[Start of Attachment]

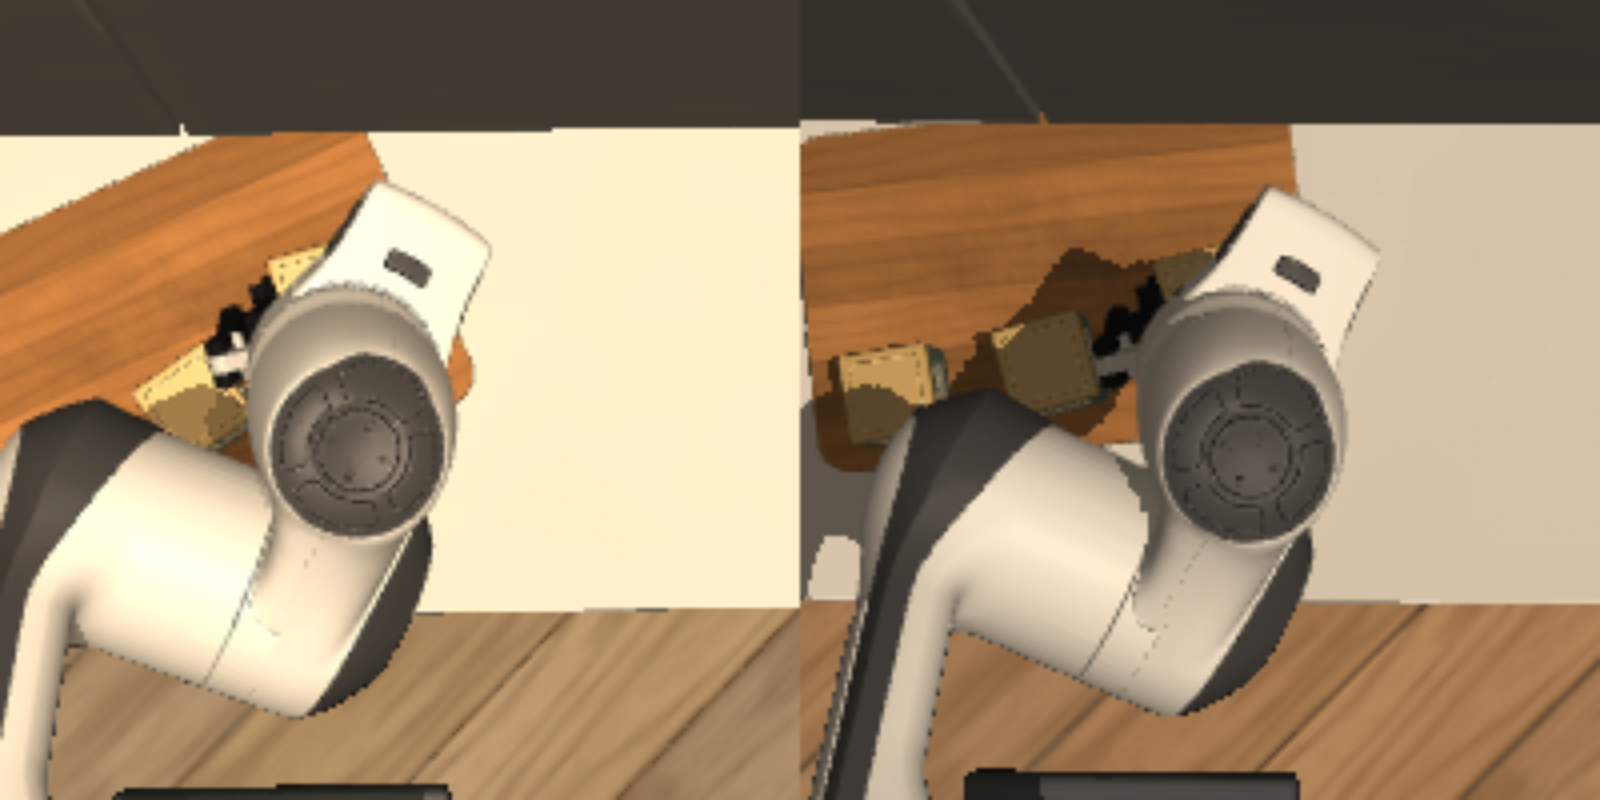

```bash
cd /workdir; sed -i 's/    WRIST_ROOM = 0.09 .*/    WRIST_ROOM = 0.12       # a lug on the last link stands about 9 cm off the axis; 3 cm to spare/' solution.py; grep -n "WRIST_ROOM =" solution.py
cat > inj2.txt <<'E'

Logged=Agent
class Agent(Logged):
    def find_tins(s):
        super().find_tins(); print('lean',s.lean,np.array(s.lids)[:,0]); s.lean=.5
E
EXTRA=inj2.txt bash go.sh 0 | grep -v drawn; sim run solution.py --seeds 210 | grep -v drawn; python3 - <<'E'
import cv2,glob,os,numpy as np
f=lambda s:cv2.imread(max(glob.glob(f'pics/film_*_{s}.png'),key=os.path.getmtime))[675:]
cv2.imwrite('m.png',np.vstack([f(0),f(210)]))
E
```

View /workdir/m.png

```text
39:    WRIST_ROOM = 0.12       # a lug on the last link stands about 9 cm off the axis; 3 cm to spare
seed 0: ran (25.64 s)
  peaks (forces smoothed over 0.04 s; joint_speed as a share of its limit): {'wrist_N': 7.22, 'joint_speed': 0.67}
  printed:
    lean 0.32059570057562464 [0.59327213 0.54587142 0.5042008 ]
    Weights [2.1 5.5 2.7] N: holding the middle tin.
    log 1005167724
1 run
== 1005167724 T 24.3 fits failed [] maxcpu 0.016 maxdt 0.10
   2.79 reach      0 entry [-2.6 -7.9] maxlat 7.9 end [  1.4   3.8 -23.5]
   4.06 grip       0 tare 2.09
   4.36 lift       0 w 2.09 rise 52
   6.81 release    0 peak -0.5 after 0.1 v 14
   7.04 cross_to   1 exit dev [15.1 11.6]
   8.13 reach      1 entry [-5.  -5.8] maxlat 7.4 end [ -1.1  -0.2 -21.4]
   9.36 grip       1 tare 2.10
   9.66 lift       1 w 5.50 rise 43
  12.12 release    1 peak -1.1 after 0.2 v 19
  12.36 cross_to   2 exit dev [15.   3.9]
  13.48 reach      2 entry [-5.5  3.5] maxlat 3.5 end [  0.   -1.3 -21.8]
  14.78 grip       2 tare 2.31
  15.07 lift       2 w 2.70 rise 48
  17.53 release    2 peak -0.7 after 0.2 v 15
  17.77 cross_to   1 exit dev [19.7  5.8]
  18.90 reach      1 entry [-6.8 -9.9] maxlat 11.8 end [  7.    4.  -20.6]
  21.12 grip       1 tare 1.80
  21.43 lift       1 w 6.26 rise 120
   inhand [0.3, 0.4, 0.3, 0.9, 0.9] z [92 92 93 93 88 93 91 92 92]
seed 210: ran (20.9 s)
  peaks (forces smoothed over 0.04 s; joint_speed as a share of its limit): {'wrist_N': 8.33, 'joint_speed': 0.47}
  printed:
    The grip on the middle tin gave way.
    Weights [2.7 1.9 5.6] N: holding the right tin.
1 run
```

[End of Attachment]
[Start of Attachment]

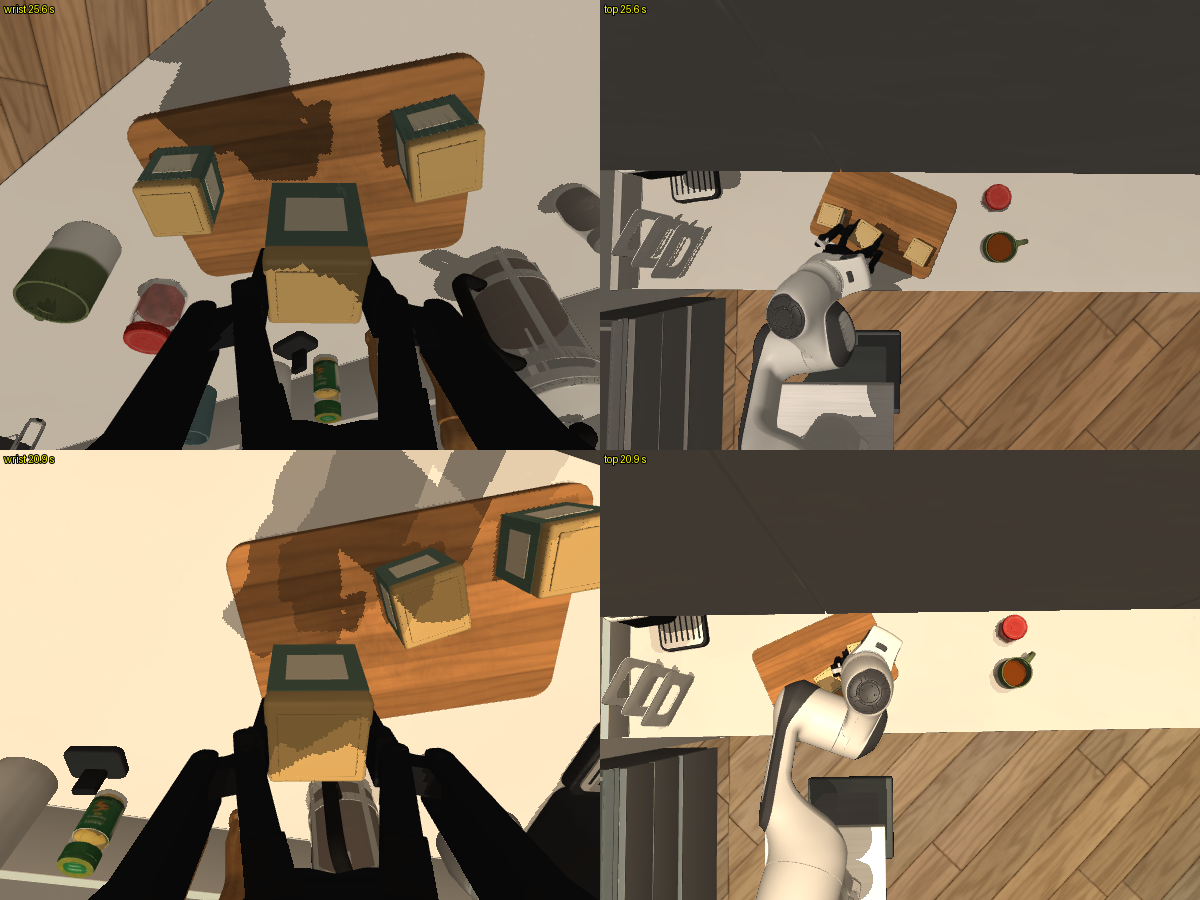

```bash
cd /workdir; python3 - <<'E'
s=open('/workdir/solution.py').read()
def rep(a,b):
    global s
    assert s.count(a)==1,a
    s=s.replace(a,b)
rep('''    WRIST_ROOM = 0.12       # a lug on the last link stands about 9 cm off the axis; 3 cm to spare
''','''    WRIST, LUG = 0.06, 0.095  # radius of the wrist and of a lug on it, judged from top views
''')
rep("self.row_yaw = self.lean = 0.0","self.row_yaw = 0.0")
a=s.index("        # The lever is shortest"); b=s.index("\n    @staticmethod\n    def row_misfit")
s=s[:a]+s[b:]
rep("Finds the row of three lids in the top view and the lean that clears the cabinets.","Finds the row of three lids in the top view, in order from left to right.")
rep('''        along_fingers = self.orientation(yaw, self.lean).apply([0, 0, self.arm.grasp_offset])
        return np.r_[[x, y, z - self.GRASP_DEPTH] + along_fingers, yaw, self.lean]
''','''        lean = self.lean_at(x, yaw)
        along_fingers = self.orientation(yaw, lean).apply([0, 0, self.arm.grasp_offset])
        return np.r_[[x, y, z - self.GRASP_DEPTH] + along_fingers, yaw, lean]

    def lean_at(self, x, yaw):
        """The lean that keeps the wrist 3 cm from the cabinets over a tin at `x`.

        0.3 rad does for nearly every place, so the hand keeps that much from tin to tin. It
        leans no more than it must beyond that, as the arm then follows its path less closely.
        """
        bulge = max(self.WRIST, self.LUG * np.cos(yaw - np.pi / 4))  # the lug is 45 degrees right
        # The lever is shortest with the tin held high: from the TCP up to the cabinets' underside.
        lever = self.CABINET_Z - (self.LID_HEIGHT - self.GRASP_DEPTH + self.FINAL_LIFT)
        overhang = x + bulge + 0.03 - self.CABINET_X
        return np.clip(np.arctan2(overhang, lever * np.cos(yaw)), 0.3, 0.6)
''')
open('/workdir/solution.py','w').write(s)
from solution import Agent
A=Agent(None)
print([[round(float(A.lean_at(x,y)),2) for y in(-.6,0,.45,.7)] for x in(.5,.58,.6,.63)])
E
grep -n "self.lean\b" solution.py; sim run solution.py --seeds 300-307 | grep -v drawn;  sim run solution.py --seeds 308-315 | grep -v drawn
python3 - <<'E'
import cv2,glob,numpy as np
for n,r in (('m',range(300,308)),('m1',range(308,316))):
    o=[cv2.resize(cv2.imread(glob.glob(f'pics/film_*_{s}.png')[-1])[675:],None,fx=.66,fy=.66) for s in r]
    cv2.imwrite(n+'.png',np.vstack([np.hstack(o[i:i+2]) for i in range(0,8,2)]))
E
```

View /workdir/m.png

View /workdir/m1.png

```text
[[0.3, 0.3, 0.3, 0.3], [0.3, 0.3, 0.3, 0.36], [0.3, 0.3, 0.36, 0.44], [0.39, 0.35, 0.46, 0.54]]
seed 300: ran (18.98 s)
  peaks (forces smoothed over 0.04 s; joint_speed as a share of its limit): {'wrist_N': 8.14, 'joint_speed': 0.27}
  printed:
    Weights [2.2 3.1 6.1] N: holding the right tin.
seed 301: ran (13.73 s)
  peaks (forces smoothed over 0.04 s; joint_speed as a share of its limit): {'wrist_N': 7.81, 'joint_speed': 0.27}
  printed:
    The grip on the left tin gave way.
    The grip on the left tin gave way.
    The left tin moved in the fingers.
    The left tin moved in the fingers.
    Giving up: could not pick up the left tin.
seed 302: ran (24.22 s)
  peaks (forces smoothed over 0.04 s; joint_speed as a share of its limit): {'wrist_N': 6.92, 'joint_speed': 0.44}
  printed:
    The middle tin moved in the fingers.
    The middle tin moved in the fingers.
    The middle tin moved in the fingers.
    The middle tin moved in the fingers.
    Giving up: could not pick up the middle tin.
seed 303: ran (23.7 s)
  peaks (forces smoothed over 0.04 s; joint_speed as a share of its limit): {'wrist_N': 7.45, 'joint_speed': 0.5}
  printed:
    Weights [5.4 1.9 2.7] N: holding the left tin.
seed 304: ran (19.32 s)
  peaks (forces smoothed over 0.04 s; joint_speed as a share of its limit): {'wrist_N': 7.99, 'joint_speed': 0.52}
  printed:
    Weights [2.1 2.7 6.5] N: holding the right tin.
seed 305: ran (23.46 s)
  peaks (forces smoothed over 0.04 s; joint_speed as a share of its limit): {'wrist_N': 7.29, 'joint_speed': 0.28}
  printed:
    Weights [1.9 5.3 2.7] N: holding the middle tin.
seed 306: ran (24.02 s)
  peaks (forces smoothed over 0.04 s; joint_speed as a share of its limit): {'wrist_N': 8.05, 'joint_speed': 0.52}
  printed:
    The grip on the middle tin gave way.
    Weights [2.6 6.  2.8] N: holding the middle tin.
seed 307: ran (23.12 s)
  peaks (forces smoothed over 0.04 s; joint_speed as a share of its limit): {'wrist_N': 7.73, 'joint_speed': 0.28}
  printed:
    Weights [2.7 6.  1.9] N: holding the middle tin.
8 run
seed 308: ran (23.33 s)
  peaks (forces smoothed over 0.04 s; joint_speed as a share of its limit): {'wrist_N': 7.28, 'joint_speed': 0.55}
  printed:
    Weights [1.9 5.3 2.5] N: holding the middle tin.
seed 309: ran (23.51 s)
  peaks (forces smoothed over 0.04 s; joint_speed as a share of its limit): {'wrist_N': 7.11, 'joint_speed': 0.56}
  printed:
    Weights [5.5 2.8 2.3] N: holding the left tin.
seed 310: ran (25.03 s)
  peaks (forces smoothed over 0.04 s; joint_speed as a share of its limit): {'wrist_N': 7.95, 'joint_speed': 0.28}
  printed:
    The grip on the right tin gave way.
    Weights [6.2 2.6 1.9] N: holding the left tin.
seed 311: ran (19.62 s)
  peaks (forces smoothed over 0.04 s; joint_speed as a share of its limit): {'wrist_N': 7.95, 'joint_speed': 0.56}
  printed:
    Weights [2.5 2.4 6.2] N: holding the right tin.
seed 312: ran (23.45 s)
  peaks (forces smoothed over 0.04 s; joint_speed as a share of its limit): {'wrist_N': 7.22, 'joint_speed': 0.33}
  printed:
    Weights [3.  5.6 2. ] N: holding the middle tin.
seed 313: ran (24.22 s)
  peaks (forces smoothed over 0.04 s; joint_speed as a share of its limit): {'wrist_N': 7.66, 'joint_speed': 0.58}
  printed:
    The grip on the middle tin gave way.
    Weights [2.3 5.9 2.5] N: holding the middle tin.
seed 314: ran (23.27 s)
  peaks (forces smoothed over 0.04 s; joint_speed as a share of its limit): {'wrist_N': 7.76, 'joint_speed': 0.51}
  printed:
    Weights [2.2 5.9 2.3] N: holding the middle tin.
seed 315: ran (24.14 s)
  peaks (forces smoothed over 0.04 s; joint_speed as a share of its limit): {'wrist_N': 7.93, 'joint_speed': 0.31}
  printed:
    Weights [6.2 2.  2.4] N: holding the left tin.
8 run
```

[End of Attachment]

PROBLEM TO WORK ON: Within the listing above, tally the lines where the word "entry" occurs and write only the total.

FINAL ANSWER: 4